Sofia Coppola mistura um ambiente de época com uma atmosfera contemporânea, transmitido na sua estética e banda sonora, realçando a relevância desta história do passado numa era presente dominada pela instabilidade de domínio e poder entre casais, principalmente com um número crescente de celebridades na internet. Ainda que o corpo musical de Elvis não participe nesta longa-metragem – o motivo sendo que o estado do artista recusou a sua utilização devido à sua representação negativa – uma impressão permanece da sua presença similar ao efeito Mandela, enaltecendo esta história sobre uma mulher a escapar a celebrada e famosa tóxica sombra para desvendar o seu próprio caminho. Inevitável ditar este facto previsível mas Sofia Coppola é uma mestre cinemática. A cineasta exibe visuais completamente espetaculares (surpreendentemente filmado em digital) na direção de fotografia, composição e blocking de personagens, construindo imagens semelhantes a polaroids como uma memória a ser recordada ao longo desta narrativa, e criando uma intimidade invasiva como se a audiência se apoderasse destas lembranças, agora detalhadas em frames físicos e texturados leves, todavia pesados nas nossas mãos.
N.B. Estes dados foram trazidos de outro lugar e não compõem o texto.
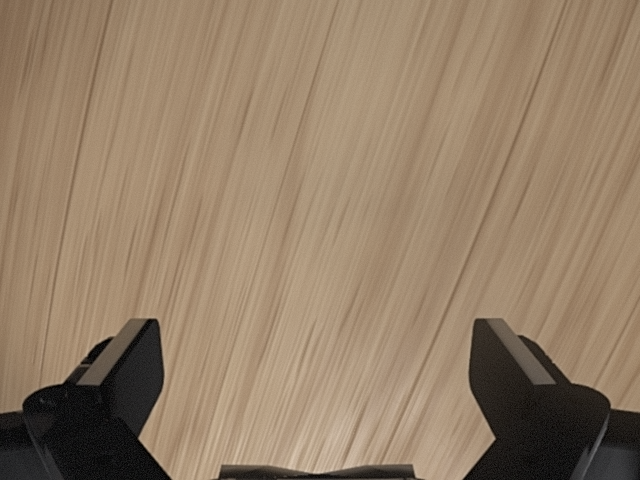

A sua conclusão intencionalmente abrupta e anti-climática simplesmente acontece, evitando o drama exaltado e inserindo a verdadeira dor nas palavras escondidas e na contradição dos sentimentos que invadem o coração e a alma no seu destroço. A consciência de que o amor perdura apesar da dor infringir marcas físicas e mentais. Após a sua exibição, Priscilla mencionou: “Ele foi o amor da minha vida.” e esta sua paixão permanece uma realidade atual para si, ainda que estranho para os espectadores desta longa-metragem, perante os seus créditos finais. Isento de melodrama cinemático, presenteando um conto melancólico de objetificação e desejo e de uma identidade eclipsada por uma figura lunar, Sofia Coppola compõe Priscilla com compaixão na sua experiência, compreendendo a complexa infinitude de emoções humanas no amor, recusando-se a julgar Priscilla por esta presente paixão. Somos muito mais complicados do que queremos acreditar e impossíveis de resumir em palavras ou dividir num conceito binário de bom ou mau. A realizadora recorda a importância do cinema como um retrato de empatia, contudo, consciente que o sangue derramado nunca é recuperado, o nosso corpo simplesmente aprende a regenerar.